Authors Connaire JJ, Sundermann ML, Perumal R, Herzog CA

Received 15 August 2020

Accepted for publication 28 October 2020

Published 11 November 2020 Volume 2020:13 Pages 377—383

DOI https://doi.org/10.2147/MDER.S277159

Checked for plagiarism Yes

Review by Single anonymous peer review

Peer reviewer comments 3

Editor who approved publication: Dr Scott Fraser



Jeffrey J Connaire,1 Matthew L Sundermann,2 Ramu Perumal,2 Charles A Herzog3

1Davita Clinical Research, Minneapolis, MN, USA; 2ZOLL, Pittsburgh, PA, USA; 3Cardiology Division, Department of Internal Medicine, Hennepin Healthcare/University of Minnesota, Minneapolis, MN, USA

Correspondence: Jeffrey J Connaire
DaVita Clinical Research, 825 S 8 th St, Suite 300, Minneapolis, MN 55404, USA
Tel +1 612 202-1581
Fax +1 866 852-3241
Email [email protected]

Background and Objectives: Fluid monitoring is an important management strategy in patients with chronic kidney disease (CKD) and heart failure (HF). The μCor™ Heart Failure and Arrhythmia Management System uses a radiofrequency-based thoracic fluid index (TFI) to track pulmonary edema. During hemodialysis, the acute removal of fluid through ultrafiltration offers a model for measuring a patient’s fluid status. The objective of the study was to assess the relationship between the device measured TFI and ultrafiltration volume (UFV).
Design, Setting, Participants, and Measurements: Patients undergoing chronic dialysis with and without heart failure were enrolled in the study. The relationship between TFI and UFV in each individual subject was assessed by calculating the Pearson correlation coefficient (r). The average correlation across all subjects was calculated through the use of the Fisher’s z transform. Responder analysis was performed to assess the magnitude of change in TFI before and after dialysis.
Results: Twenty subjects were enrolled in the trial. The mean volume of fluid removal was 3.63 L (SD 0.88 L). The mean correlation based on Fisher’s transform was 0.95 CI (0.92– 0.99). Responder analysis showed that the mean reduction of TFI after dialysis was 5.5% ± 3.8.
Conclusion: The μCor system provides radiofrequency-based measurements of thoracic fluid which correlate well with total body fluid removal in a real-world setting. Fluid management based on the radar-derived TFI may provide benefits to dialysis patients and serves as a potential model for pulmonary edema common to the clinical course of heart failure.

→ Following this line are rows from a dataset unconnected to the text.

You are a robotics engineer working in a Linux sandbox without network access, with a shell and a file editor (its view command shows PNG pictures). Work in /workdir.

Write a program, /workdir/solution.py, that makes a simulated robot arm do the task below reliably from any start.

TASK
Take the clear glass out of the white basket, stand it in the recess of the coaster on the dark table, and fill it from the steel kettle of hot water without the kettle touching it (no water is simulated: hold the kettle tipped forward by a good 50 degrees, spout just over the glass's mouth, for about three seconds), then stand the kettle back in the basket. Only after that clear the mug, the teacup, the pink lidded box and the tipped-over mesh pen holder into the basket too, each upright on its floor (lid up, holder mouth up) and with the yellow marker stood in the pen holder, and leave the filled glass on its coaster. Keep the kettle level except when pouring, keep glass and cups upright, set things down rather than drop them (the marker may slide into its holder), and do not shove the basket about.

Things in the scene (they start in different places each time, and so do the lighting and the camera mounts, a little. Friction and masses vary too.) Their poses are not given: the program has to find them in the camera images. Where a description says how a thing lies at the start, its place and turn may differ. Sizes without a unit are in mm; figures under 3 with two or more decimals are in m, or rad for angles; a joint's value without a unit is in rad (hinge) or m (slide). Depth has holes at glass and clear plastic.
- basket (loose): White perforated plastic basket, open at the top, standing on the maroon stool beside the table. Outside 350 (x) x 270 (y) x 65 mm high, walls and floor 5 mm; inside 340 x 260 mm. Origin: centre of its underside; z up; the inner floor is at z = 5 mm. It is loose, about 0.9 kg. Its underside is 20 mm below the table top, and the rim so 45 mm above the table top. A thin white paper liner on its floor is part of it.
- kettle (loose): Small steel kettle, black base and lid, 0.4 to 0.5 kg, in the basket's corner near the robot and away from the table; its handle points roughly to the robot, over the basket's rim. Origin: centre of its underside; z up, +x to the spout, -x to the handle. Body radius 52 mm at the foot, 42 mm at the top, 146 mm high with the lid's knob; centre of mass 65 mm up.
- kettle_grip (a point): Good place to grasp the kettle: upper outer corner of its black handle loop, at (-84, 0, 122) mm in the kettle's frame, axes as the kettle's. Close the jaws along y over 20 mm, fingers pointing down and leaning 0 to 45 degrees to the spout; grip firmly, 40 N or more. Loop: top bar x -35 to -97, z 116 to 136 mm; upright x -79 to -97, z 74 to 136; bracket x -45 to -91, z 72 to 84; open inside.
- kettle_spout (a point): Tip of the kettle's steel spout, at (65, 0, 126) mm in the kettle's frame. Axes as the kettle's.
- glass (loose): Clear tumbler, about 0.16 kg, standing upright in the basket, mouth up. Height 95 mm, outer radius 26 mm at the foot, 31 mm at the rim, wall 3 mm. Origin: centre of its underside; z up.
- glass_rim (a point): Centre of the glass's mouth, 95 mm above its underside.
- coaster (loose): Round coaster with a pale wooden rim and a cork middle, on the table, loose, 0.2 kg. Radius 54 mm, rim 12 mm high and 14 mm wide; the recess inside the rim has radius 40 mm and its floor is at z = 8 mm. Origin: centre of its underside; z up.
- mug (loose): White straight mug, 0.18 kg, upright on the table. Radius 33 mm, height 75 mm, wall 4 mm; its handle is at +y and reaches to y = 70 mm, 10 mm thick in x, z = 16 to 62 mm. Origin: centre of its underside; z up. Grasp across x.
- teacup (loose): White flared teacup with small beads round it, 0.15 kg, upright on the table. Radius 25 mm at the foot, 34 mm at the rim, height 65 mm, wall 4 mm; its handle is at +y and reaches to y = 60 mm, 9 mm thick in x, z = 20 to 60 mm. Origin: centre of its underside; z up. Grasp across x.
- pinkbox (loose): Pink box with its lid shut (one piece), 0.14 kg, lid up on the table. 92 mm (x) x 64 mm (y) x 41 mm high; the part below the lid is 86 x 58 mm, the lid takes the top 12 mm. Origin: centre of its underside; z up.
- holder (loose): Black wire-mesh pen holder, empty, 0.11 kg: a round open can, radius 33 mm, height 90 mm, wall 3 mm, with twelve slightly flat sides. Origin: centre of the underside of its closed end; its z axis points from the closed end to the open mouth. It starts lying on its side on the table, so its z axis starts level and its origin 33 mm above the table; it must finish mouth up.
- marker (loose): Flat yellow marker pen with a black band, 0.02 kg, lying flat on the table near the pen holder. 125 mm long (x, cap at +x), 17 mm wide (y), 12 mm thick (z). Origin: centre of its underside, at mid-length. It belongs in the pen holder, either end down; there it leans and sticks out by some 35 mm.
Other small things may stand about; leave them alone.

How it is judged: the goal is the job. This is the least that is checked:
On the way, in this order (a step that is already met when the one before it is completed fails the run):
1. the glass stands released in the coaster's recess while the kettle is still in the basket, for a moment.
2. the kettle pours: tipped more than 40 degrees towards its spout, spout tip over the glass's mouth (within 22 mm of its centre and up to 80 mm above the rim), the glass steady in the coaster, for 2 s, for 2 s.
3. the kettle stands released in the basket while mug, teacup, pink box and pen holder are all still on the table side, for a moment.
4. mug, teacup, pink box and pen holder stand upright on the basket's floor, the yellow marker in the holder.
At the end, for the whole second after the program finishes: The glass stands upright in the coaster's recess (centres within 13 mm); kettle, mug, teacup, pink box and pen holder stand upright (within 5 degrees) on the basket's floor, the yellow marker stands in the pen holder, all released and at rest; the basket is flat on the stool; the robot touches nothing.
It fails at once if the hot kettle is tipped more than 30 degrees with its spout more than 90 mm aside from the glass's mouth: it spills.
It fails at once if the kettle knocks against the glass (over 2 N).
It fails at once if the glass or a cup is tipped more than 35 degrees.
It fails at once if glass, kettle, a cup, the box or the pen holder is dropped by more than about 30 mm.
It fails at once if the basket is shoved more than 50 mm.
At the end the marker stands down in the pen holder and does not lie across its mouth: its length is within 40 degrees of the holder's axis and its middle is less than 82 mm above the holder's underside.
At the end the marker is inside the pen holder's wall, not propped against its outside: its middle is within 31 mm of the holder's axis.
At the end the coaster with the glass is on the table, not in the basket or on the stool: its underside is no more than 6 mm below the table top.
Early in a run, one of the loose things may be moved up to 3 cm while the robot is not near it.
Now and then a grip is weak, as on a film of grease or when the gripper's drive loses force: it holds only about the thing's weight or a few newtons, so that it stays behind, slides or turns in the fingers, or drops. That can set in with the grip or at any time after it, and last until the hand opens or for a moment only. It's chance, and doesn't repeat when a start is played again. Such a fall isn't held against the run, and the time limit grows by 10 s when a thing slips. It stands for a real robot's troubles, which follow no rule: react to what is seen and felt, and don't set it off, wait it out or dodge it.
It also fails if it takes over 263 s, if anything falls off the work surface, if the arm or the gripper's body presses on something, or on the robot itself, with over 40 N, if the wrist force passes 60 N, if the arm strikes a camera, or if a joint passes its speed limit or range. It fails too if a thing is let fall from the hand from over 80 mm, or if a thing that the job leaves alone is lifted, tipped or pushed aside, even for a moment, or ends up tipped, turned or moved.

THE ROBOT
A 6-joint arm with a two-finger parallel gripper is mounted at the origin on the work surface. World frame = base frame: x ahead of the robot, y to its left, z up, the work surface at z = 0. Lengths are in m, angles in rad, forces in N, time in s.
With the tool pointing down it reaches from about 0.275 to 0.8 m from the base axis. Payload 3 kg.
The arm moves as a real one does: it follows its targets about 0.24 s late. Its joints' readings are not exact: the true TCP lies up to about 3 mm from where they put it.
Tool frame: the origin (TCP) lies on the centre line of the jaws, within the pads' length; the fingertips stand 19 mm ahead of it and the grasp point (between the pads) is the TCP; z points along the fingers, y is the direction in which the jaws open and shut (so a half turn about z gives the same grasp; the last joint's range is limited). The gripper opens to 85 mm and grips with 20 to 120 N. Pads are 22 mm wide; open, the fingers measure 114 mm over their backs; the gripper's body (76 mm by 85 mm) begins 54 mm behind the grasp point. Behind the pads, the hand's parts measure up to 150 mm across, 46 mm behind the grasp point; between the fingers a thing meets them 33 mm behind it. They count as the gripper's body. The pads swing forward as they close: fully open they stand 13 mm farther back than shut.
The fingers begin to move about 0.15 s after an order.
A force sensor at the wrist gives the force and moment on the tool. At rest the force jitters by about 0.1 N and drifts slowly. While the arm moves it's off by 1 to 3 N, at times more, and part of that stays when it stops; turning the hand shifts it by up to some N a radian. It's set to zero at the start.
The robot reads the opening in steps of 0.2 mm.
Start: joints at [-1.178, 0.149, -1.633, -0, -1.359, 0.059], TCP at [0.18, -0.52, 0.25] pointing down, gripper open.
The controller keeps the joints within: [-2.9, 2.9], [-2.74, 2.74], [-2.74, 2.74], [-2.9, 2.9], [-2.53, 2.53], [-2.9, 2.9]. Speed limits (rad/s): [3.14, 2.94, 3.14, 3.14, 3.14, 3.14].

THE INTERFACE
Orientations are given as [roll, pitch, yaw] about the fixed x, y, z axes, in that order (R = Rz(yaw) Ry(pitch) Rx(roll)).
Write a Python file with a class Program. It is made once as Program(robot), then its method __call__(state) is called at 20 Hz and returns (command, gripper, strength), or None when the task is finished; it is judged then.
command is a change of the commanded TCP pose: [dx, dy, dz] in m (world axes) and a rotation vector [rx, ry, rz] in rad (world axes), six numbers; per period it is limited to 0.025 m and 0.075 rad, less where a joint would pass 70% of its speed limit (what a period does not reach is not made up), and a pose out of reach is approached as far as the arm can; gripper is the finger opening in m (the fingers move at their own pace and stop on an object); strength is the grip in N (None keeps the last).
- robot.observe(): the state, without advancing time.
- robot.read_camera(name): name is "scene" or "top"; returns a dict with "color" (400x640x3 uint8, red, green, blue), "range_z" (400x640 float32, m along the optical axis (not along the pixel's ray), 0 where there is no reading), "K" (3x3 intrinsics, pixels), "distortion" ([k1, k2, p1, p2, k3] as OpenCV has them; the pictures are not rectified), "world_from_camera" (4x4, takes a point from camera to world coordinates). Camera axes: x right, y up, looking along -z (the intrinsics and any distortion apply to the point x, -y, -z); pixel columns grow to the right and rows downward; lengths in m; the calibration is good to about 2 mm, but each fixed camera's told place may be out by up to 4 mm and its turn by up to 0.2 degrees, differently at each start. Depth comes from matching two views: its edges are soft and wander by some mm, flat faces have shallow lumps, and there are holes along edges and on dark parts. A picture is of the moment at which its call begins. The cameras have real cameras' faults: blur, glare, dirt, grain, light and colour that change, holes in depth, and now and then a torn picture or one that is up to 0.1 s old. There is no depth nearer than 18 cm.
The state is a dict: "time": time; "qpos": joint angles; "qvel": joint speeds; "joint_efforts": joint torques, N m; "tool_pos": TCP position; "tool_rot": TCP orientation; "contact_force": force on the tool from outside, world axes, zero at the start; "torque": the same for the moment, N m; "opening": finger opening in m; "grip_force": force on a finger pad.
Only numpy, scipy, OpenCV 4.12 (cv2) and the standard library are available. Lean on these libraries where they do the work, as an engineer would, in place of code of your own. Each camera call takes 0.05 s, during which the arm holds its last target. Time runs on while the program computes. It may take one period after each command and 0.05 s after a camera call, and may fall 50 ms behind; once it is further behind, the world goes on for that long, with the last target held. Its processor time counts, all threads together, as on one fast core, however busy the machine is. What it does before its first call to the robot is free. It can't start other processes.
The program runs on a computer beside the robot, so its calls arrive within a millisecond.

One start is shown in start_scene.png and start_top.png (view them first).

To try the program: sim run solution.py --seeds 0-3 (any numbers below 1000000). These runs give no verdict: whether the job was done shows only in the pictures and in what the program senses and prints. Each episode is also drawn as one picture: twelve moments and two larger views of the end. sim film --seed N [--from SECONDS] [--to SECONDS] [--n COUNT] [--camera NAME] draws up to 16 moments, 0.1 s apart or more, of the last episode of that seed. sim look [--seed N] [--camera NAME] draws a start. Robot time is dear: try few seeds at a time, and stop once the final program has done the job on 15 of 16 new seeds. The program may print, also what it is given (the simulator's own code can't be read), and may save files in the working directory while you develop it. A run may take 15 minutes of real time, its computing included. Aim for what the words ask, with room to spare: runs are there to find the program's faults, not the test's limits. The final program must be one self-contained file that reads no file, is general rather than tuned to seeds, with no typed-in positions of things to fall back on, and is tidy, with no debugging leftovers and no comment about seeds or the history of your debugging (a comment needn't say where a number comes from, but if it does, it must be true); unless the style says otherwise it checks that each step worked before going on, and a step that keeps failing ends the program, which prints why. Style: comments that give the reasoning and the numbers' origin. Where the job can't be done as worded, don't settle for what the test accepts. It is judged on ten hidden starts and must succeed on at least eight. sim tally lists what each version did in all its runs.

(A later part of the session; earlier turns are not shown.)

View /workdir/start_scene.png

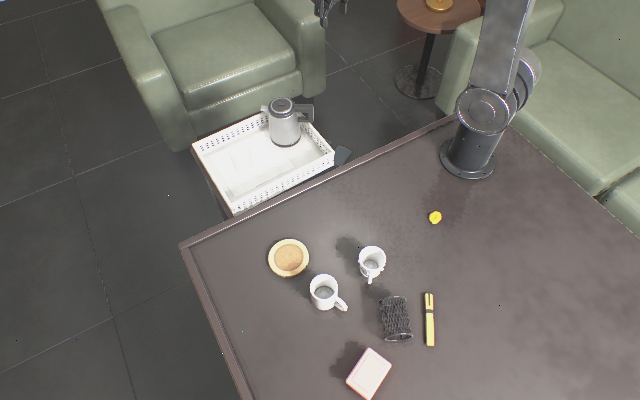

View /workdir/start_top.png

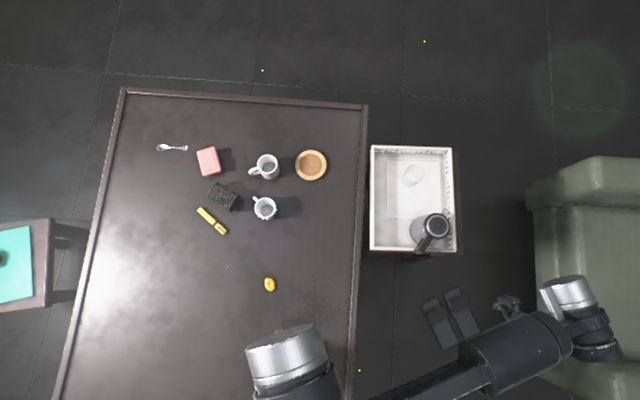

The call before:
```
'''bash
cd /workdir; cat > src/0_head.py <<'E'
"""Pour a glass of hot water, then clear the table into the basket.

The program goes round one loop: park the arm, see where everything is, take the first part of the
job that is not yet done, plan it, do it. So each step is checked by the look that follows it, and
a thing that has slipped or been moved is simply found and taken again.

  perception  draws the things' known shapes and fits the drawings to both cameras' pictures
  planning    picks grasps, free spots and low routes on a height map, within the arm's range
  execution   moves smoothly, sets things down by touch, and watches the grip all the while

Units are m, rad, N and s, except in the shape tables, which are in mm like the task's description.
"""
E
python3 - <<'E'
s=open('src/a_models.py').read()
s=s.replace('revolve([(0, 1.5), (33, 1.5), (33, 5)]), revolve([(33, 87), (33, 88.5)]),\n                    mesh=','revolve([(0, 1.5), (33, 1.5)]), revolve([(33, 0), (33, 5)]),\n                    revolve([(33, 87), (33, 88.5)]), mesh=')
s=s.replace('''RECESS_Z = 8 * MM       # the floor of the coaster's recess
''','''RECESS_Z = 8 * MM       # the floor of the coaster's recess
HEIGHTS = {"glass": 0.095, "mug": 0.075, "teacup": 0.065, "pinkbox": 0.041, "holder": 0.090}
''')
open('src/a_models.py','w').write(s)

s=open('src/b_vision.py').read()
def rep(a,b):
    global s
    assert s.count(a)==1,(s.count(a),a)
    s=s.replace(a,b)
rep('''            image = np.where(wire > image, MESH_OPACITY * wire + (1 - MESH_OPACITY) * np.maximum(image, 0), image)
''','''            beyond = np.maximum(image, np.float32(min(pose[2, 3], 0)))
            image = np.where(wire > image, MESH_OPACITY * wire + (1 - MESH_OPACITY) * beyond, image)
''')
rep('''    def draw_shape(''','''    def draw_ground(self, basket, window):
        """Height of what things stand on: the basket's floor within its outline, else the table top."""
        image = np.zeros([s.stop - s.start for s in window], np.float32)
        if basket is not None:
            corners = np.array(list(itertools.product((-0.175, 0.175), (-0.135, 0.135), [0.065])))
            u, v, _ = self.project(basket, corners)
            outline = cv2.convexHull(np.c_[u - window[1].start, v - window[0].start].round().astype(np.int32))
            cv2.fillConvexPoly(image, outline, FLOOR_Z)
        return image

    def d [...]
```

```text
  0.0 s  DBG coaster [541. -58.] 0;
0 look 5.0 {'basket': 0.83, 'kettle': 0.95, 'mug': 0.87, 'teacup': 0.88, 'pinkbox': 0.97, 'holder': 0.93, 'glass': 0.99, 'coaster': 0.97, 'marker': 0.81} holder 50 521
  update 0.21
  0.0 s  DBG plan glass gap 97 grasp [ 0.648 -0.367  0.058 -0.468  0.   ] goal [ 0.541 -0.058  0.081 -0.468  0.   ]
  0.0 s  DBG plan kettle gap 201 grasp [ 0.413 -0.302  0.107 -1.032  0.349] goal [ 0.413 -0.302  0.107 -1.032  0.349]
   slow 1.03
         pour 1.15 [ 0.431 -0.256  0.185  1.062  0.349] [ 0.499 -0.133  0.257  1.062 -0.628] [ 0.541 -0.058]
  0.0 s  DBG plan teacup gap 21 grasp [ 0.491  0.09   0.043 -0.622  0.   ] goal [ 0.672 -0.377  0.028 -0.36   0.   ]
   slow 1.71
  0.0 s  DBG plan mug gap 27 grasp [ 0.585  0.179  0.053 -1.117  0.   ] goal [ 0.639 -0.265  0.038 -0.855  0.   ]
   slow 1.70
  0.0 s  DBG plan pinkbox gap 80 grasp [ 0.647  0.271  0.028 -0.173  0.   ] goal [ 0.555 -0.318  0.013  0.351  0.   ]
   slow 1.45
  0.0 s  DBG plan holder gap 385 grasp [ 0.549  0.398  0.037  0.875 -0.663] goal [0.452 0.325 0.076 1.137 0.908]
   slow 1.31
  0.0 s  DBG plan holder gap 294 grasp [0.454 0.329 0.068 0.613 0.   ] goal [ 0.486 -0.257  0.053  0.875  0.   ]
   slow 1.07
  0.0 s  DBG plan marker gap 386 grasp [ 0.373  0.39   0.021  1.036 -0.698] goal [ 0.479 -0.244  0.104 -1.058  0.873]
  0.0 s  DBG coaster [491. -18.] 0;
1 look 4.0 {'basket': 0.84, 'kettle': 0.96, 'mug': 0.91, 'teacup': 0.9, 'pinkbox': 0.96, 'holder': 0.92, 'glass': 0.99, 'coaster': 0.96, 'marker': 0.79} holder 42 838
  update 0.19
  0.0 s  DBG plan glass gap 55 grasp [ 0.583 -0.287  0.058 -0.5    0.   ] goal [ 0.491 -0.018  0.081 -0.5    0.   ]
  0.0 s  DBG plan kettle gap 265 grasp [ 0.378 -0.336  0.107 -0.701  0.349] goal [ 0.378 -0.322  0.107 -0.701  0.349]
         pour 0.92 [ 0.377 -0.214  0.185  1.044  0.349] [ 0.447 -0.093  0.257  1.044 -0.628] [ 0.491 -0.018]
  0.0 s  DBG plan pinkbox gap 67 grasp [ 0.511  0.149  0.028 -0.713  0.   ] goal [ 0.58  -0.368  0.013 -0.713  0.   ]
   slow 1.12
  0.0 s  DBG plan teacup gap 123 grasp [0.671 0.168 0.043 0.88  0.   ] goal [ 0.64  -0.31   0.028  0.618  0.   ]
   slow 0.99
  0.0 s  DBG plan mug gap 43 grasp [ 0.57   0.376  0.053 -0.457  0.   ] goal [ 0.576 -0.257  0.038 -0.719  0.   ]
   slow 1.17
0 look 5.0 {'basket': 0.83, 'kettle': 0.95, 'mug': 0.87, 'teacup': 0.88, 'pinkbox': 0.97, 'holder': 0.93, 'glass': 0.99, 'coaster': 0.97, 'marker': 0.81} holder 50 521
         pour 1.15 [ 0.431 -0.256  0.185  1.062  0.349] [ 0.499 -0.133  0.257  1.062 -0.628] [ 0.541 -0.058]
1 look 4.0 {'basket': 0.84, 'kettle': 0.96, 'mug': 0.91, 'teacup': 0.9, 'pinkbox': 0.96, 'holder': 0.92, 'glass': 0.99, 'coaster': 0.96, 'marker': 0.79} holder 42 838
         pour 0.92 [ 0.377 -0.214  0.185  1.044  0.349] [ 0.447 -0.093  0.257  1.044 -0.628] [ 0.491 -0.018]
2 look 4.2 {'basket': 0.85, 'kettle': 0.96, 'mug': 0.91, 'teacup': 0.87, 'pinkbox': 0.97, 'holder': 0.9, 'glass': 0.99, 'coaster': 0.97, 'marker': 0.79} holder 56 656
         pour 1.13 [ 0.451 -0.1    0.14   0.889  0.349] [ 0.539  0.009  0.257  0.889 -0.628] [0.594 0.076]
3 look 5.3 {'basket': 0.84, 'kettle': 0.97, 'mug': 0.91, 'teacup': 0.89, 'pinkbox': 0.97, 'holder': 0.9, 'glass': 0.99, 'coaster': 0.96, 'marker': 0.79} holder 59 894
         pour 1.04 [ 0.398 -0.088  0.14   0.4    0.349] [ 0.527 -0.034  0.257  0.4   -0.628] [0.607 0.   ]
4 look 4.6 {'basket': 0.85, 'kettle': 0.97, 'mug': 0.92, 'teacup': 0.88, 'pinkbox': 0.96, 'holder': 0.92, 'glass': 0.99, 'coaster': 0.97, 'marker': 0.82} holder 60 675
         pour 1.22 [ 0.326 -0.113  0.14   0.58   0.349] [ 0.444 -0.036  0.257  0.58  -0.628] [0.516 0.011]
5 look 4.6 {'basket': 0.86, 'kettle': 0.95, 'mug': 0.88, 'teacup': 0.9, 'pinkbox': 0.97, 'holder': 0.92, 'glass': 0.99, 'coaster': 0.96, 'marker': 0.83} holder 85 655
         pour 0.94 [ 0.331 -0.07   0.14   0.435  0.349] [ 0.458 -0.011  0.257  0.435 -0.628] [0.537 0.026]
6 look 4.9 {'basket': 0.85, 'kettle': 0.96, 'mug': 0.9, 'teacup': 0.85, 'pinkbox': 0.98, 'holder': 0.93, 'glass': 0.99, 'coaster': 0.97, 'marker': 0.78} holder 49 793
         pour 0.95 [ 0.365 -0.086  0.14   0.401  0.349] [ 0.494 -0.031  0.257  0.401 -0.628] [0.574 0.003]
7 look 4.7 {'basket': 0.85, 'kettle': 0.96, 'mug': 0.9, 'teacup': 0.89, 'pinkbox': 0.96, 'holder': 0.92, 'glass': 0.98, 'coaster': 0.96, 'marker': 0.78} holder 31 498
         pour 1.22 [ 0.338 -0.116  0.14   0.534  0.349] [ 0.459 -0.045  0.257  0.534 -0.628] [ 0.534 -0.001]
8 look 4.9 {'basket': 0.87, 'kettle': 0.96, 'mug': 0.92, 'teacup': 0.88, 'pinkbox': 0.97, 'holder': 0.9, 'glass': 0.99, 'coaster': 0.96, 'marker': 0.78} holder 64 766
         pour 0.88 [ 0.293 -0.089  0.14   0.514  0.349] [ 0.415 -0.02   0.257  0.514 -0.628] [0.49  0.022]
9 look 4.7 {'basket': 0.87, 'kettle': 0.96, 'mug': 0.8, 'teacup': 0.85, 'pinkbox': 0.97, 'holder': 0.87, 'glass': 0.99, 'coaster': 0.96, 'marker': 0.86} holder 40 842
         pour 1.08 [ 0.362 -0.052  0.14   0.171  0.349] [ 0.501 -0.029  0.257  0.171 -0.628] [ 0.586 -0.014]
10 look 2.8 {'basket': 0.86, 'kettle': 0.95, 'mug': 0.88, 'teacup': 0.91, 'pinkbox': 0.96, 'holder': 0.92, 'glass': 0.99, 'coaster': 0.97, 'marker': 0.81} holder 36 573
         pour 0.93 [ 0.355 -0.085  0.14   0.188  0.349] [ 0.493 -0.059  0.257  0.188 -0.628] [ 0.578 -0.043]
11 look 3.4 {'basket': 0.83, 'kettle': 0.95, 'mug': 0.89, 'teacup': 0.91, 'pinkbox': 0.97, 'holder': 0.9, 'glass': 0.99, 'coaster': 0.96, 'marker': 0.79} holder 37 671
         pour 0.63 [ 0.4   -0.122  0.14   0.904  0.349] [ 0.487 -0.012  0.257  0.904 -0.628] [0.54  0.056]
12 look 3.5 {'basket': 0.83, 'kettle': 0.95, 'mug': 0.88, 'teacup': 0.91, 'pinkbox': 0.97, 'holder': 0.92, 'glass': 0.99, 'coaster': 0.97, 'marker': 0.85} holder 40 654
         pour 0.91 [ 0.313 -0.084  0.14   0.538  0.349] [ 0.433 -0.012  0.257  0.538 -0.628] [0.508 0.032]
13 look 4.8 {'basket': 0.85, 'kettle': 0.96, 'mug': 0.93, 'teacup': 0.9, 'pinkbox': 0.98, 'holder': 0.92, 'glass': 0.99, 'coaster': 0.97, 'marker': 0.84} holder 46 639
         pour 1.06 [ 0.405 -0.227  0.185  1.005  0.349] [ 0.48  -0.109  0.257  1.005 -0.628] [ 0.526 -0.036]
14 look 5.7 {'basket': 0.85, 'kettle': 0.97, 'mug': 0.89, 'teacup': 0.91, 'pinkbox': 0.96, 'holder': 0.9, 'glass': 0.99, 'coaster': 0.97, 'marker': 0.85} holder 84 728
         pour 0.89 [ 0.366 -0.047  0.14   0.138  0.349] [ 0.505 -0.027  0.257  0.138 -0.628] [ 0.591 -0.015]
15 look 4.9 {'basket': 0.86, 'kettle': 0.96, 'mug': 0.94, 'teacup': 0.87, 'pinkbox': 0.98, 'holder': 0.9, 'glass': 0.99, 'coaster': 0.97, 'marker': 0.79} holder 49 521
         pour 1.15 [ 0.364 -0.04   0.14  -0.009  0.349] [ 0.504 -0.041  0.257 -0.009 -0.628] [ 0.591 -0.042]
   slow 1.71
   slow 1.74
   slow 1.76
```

Keywords: heart failure, total body fluid monitoring, dialysis, wearables, ultrafiltration

Introduction

Fluid monitoring is an important management strategy in patients with chronic kidney disease (CKD) and heart failure (HF).1,2 Assessment of fluid status changes in these patients is especially important when introducing therapies that target diuresis or fluid removal, and serial fluid measurements are often required to allow for non-invasive fluid monitoring to capture temporal trends. Symptomatic response to fluid removal in patients with both CKD and HF presents a unique classification challenge where fluid assessment before and after ultrafiltration (UFV) offers context to the underlying disease.3 Furthermore, measurement of lung fluid using radiofrequency (RF) measurements may serve as a viable option to remotely monitor patients with heart failure, and RF when delivered at the optimum frequency range offers fluid detection capabilities in the lungs.4 Detection of early fluid changes in CKD and HF patients may potentially assist with remote patient management.

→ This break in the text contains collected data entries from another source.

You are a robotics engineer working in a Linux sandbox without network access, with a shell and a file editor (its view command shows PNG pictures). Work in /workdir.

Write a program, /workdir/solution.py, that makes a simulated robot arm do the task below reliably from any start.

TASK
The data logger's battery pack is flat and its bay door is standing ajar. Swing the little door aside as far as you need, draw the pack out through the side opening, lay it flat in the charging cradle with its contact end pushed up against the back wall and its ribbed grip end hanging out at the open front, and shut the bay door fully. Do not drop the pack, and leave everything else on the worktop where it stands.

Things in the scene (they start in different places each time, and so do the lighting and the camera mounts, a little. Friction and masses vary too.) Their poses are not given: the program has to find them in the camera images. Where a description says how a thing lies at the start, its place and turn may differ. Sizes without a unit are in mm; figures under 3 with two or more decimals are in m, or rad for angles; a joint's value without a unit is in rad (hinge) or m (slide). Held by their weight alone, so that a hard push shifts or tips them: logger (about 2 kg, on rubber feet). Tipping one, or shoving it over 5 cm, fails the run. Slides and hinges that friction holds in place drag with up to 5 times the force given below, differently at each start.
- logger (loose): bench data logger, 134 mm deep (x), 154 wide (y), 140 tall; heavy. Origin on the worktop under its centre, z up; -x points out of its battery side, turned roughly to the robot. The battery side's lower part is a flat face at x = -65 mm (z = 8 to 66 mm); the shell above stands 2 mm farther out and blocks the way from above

Wearable sensors are promising tools for fluid monitoring and have the potential to improve patient outcomes.5 Recent studies of fluid monitoring in the clinical setting have involved point-of-care approaches such as lung ultrasonography (LUS) or device measured bioimpedance to aid in the diagnosis and prognosis of fluid accumulation.6,7 A wearable sensor capable of taking serial RF measurements would be a valuable tool for the clinician as fluid status could then be assessed through temporal trends in RF measurements.

Clinically, serial fluid status evaluation is most often required when rapid changes in fluid occur in settings such as hemodialysis, as well as in clinical settings such as heart failure where pulmonary edema worsens over time due to acute disease exacerbations. Fluid removal during hemodialysis offers a unique opportunity to assess acute fluid changes since a liter or more of fluid is removed over a short period of time. Furthermore, a previous study of 75 hemodialysis patients demonstrated that 63% of the study’s subjects were shown to have moderate to severe lung congestion before UFV began.8

In this study, the performance of the µCor system, a non-invasive wearable monitor that assesses fluid change through RF measurements, was evaluated in the context of hemodialysis. The µCor system consists of a patch-based sensor and is designed to non-invasively record, store, and transmit physiological data to medical professionals. The µCor system records an RF-derived measurement termed thoracic fluid index (TFI), electrocardiogram, heart rate, respiration rate, activity, and posture. Measurements acquired by the µCor system are transmitted wirelessly to a remote server with dedicated software for processing.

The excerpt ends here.